The 11-year-old Mississippi boy who was shot dead by police after calling 911 told his mother ‘it’s the cop’s fault — it’s not your fault,’ the attorney says
The 11-year-old Mississippi boy shot dead by a police officer comforted his own mother, urging her not to blame herself.
Aderrien Murry was shot in the chest last Saturday after calling 911 for help.
The Indianola Police Department has placed the officer on paid leave and has yet to release body camera footage.
An 11-year-old Mississippi boy was shot dead by a police officer after he called 911 for help – and now that he’s home recovering, he’s urged his mother to blame the cop, not her- same, according to the family lawyer.
Aderrien Murry was shot in the chest early Saturday morning, shortly after Indianola police officers arrived at his home in response to a domestic disturbance call. Murry family lawyer Carlos Moore said one of the officers ordered everyone in the house to “go out with their hands up”, but when Aderrien complied, the officer opened fire.
Moore told Insider in an interview that Aderrien remembered the entire incident and began receiving counseling on Friday to help him deal with the trauma. In the meantime, he also reassured his own mother that she had done nothing wrong.

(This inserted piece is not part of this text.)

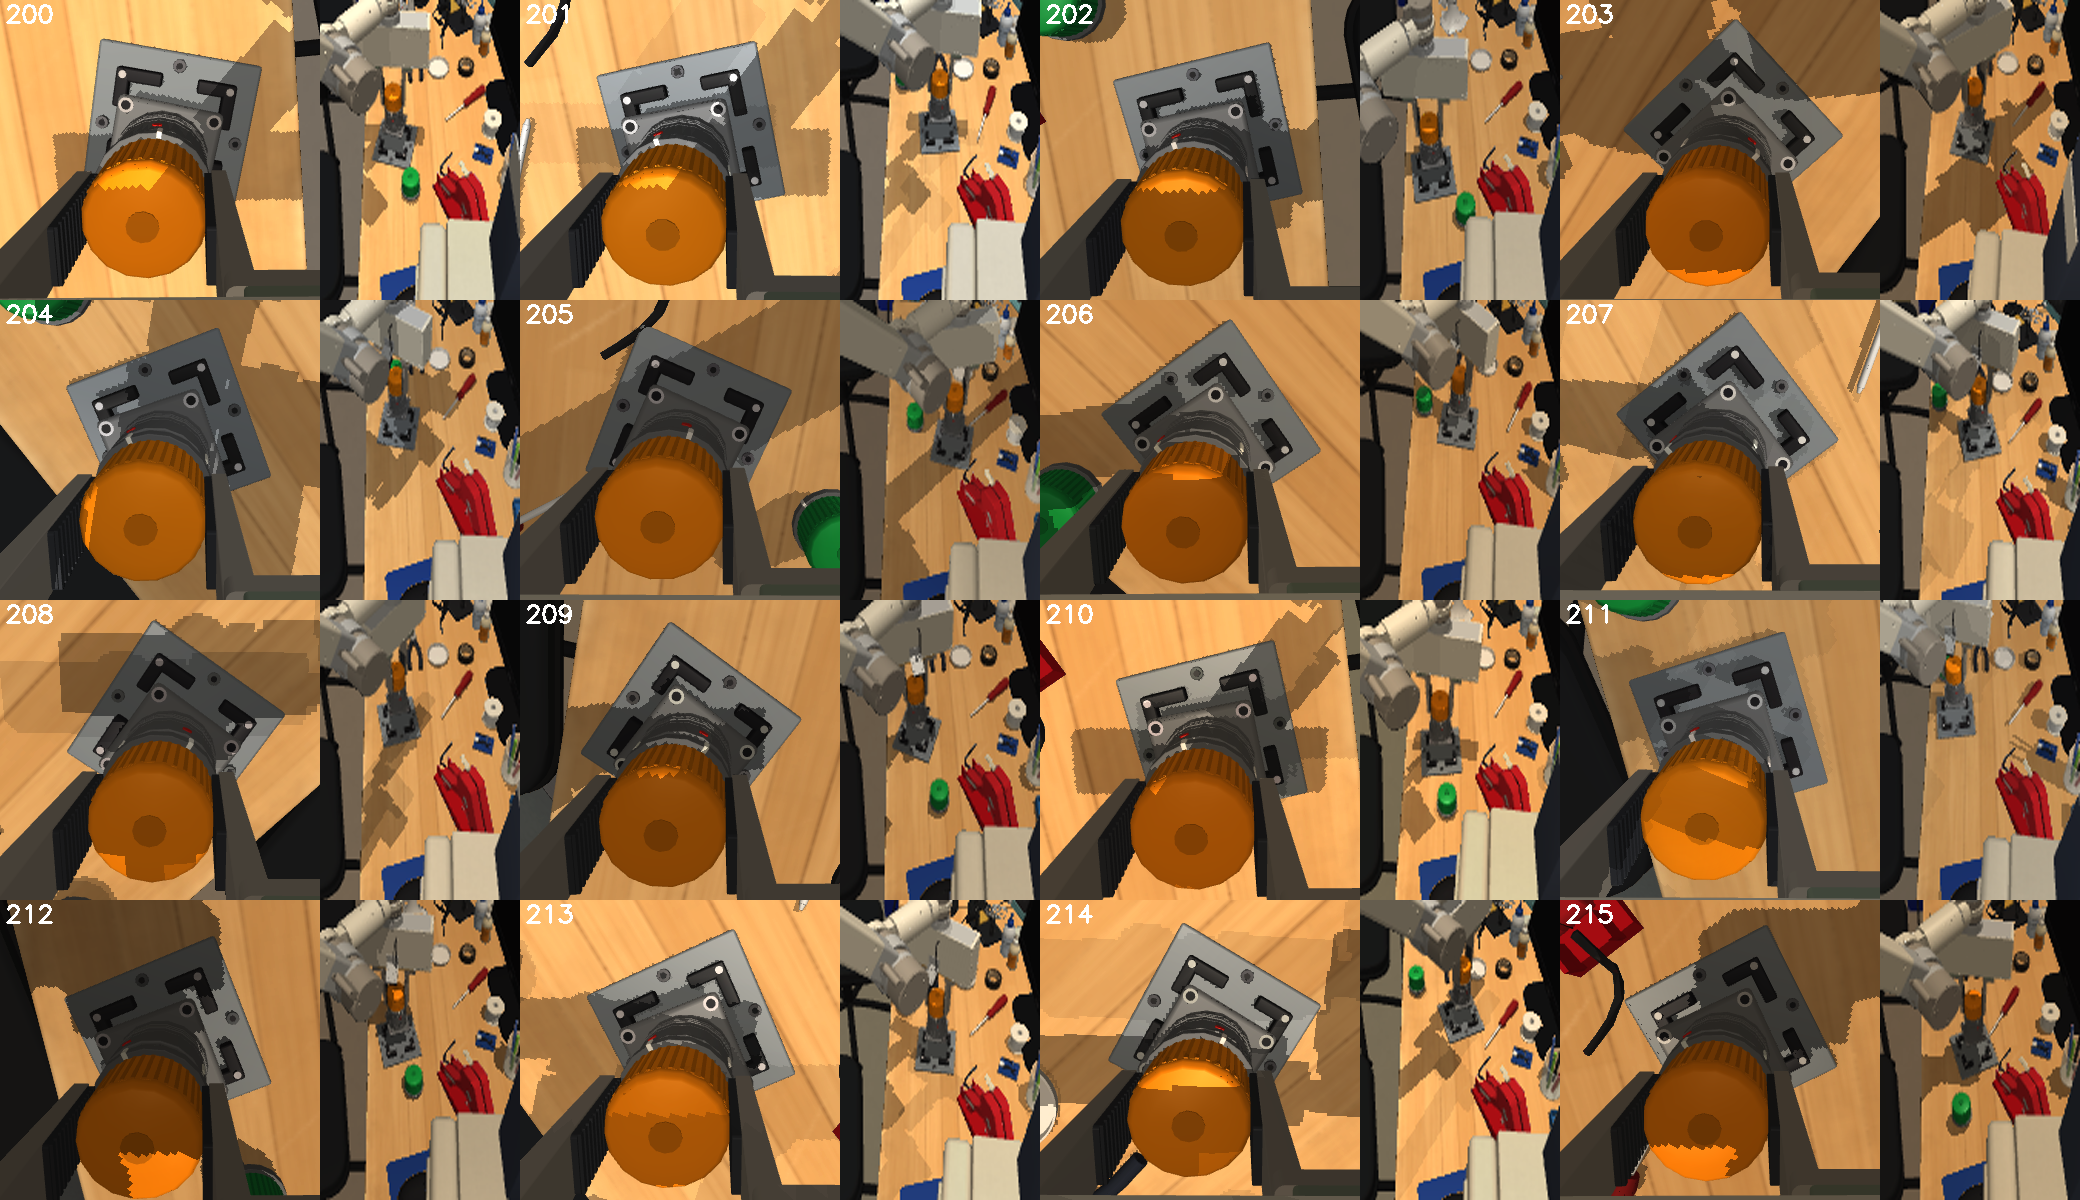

“He told his mom not to worry. It wasn’t his fault,” Moore told Insider. “She was blaming herself, and he was trying to encourage her not to blame herself. He was like, ‘It’s the cop’s fault, it’s not your fault.’ He was doing everything he could to help protect his mother, and he ended up getting shot.”
Moore said he was outraged by the Indianola Police Department’s handling of the situation. Moore said the officer involved was placed on paid leave, which he called a “paid vacation for shooting someone.” Moore added that the Murry family hopes to eventually see the officer charged with aggravated assault.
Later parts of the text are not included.